Le plafond spécifique pour les TNS (Travailleurs Non Salariés)
Les travailleurs non salariés (indépendants, professions libérales, gérants...) bénéficient d'un régime de retraite obligatoire souvent moins favorable que celui des salariés. En contrepartie, la loi leur accorde un plafond de déduction PER plus élevé.
En 2026, ce plafond intègre deux composantes cumulatives :
- 10 % du bénéfice imposable de l'année 2025, dans la limite de 8 PASS (soit 10 % × 384 480 € max)
- +15 % de la fraction du bénéfice comprise entre 1 et 8 PASS (soit entre 48 060 € et 384 480 €)
Au total, le plafond TNS peut atteindre 88 911 € en 2026, ce qui fait du PER un levier de défiscalisation particulièrement puissant pour les indépendants fortement imposés.
| Profil | Plafond 2025 | Plafond 2026 |
|---|---|---|
| Salarié / fonctionnaire (haut revenu) | 37 680 € | 38 448 € |
| Salarié (plancher revenus modestes) | 4 710 € | 4 806 € |
| TNS (maximum) | ~87 170 € | ~88 911 € |
Plafonds indicatifs, calculés sur la base du PASS en vigueur. Vérifiez votre avis d'imposition pour connaître votre plafond personnalisé.

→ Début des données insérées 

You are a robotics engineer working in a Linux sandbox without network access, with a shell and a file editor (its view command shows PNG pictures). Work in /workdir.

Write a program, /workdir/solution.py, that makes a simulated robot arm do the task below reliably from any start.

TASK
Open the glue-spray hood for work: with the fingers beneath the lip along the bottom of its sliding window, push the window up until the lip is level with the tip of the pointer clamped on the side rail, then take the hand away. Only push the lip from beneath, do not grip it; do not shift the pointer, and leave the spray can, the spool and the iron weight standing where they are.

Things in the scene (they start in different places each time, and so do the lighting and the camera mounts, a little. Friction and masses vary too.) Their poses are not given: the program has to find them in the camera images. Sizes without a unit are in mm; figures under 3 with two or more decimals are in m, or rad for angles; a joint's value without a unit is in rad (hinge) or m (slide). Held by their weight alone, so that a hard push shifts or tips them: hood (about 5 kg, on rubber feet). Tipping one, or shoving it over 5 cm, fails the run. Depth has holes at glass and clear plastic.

Le rattrapage des plafonds de déduction non utilisés et la mutualisation
Nouveauté 2026 : le délai de report des plafonds non utilisés passe de 3 à 5 ans. Concrètement, si vous n'avez pas utilisé l'intégralité de votre plafond de déduction les années précédentes, vous pouvez désormais rattraper ces montants sur une période plus longue. Notez que cette mesure ne s'applique pas rétroactivement aux plafonds antérieurs à 2026.*
Cette évolution est particulièrement avantageuse pour les profils suivants :
- les épargnants aux revenus variables (indépendants, commerciaux, entrepreneurs) ;
- ceux qui souhaitent concentrer de gros versements lors d'une année de revenus exceptionnels ;
- les nouveaux souscripteurs qui n'avaient pas encore de PER (ou peu versé).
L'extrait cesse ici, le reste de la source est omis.